If you were up before sunrise this past week, you may have seen Jupiter sparkling in the eastern sky. As I was on my way to Petaluma last Thursday, the planet was particularly brilliant in the clear morning darkness, until it set around 5:30 a.m.
Just passed is May 1: Beltane in the Celtic calendar, or the beginning of summer, when cattle were taken to upland pastures for fresh fodder. The Eta Aquarid meteor showers continue, and will peak in the east on the night of May 6. The full moon of May 11 will rise with early-morning minus tides. It’s known as the “flower moon” among the Ojibwe people of the Great Lakes region, denoting the time when the snows begin to melt and flowers bloom.

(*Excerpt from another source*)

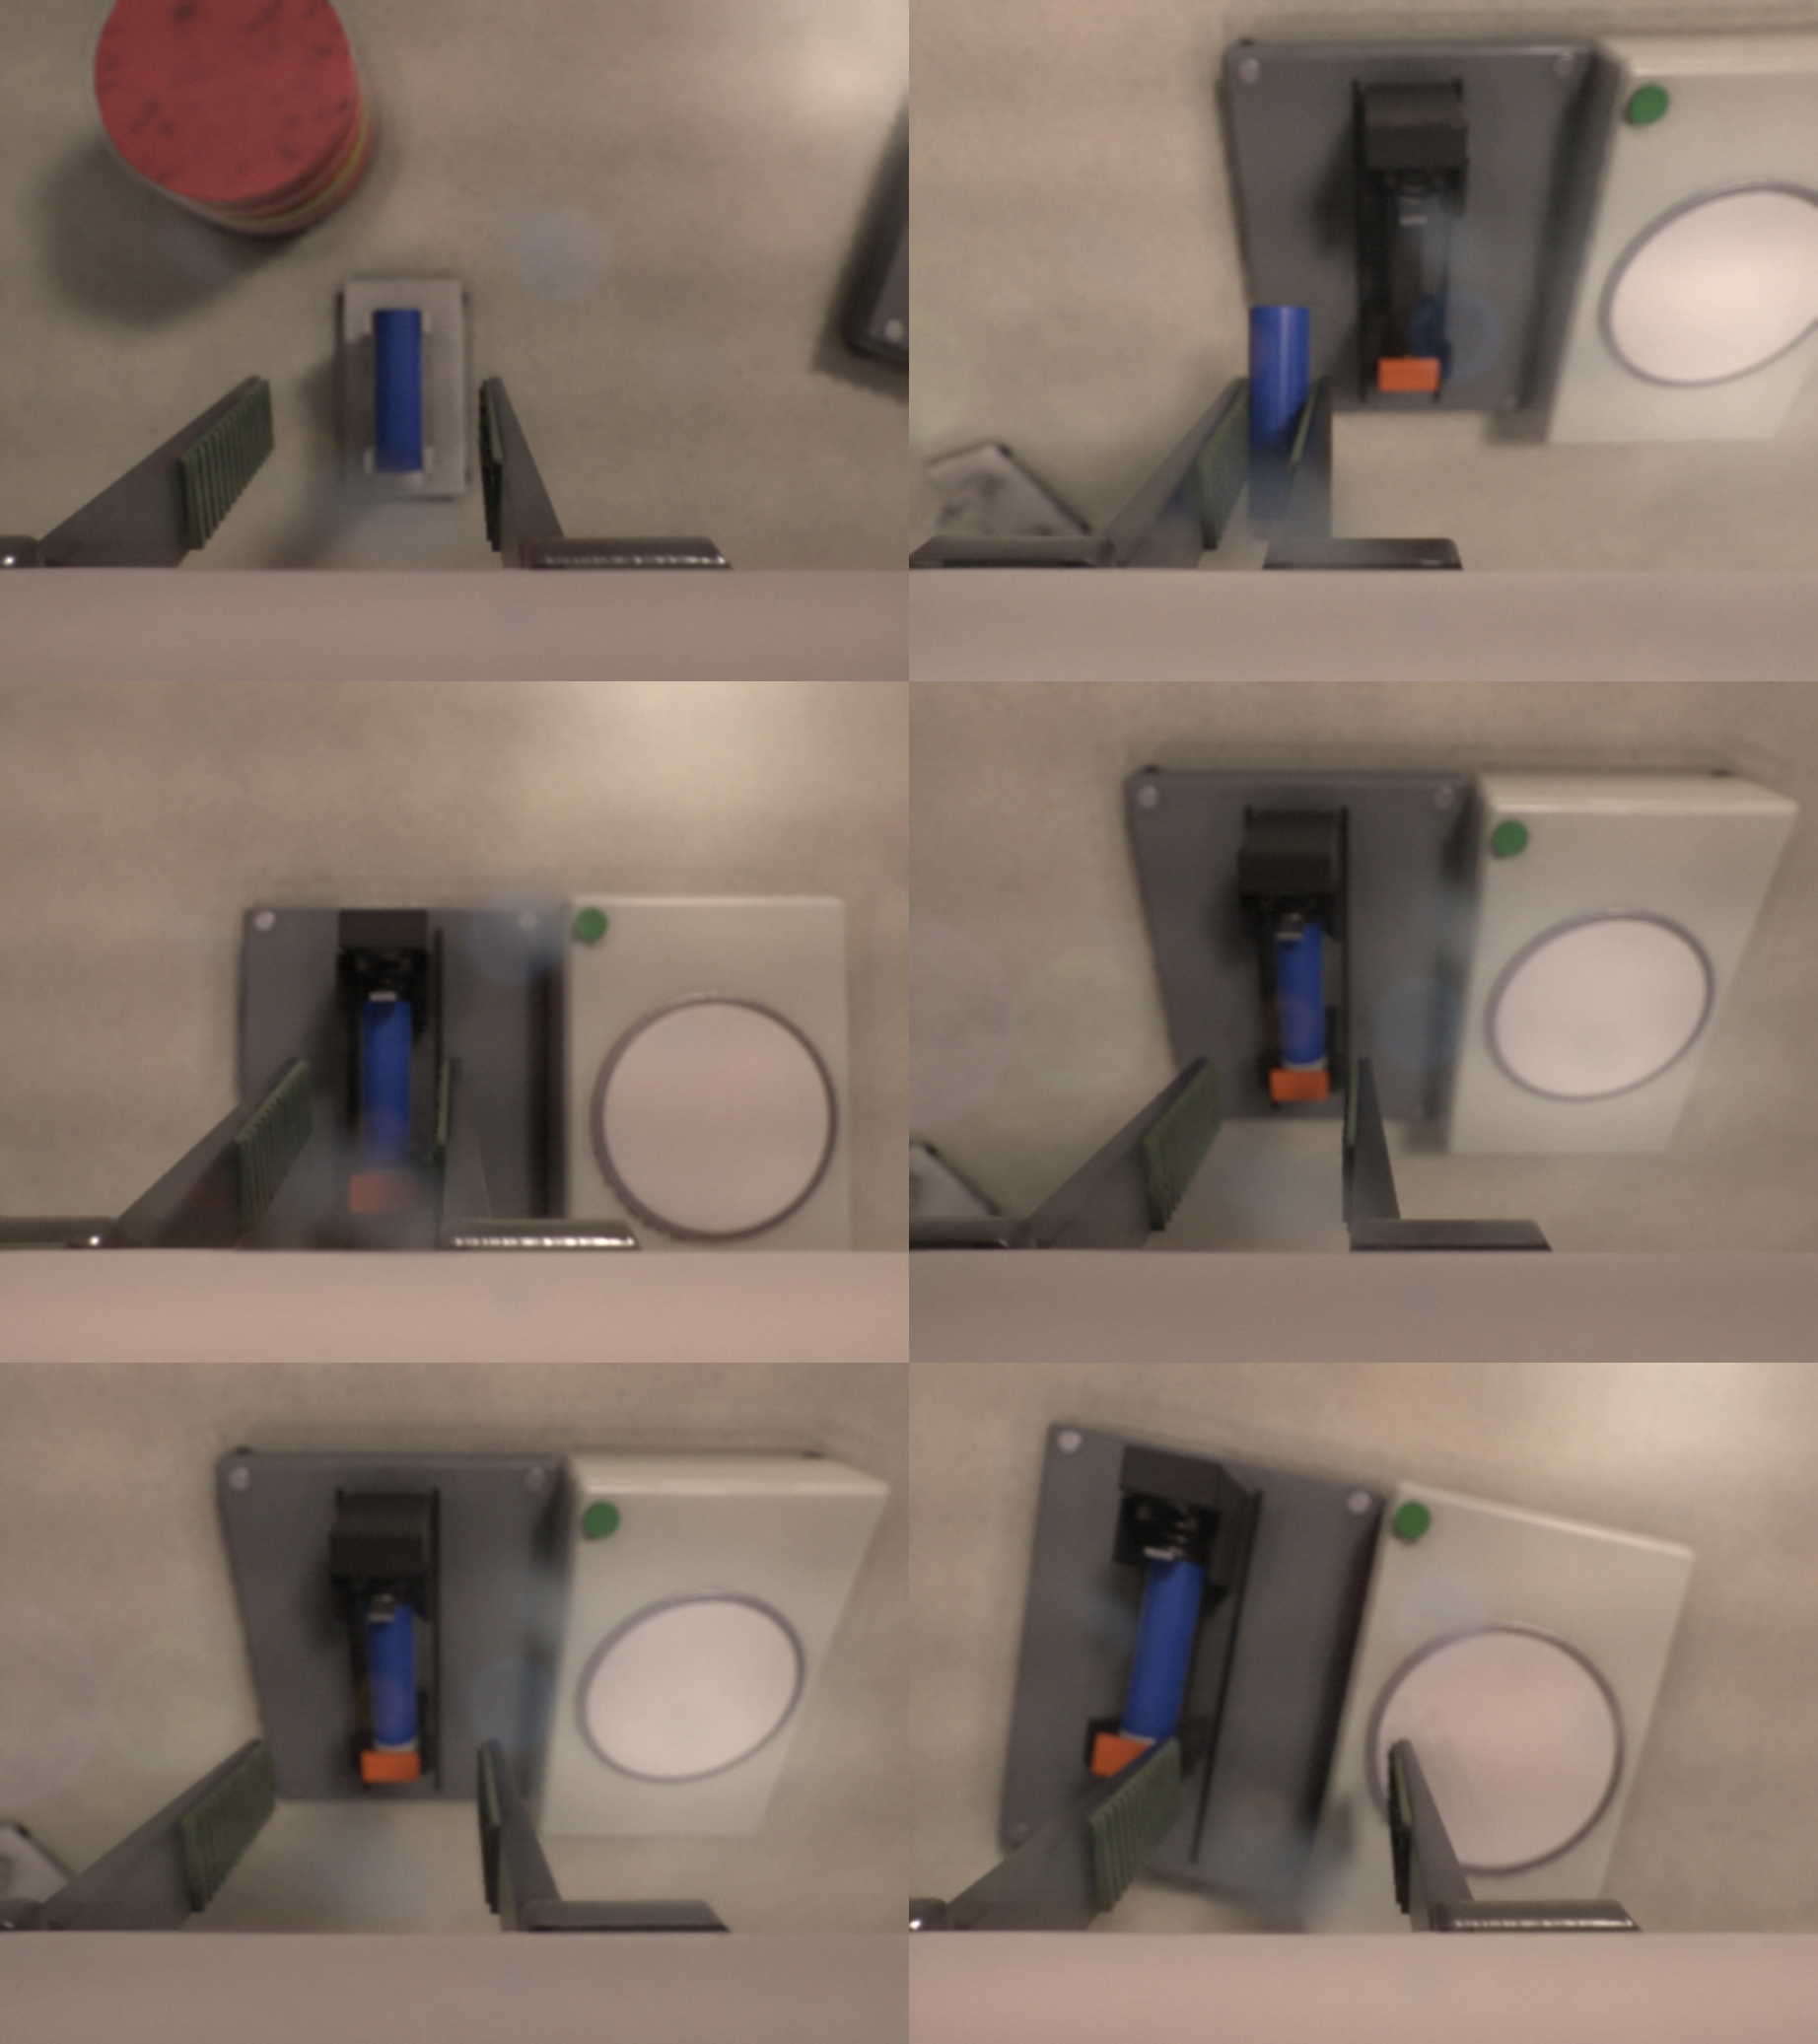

If you take a walk through Olema marsh, look out among the swaying cattails and tule grasses for splashes of bright red among the greenery: they might be male red-winged blackbirds. The birds’ shoulder patches of red feathers repel other males from breeding territories, and attract future mates. Typically, the males return before females to the coastal marshes from warmer inland and southern areas. The plain, blackish-brown females choose a mate and his territory in a ratio of one to three females per male. She builds a nest while her competitive mate drives off other males from their homeland. (They communicate with a lovely flute-like whistle!) In the fall, the birds depart for separate male and female winter colonies.
A singular splashy-yellow native shrub is flowering along Sir Francis Drake, across from the old Shafter place as you head toward Inverness. For a closer look at flannel bush, or California slippery elm (Fremontia californica), visit the native plant garden at Kule Loklo in the national seashore. Its bark was brewed for throat irritations by Coast Miwok. In much greater profusion are the huge stalks of cow parsnip opening up; I always think they look like cauliflowers on a six-foot stem!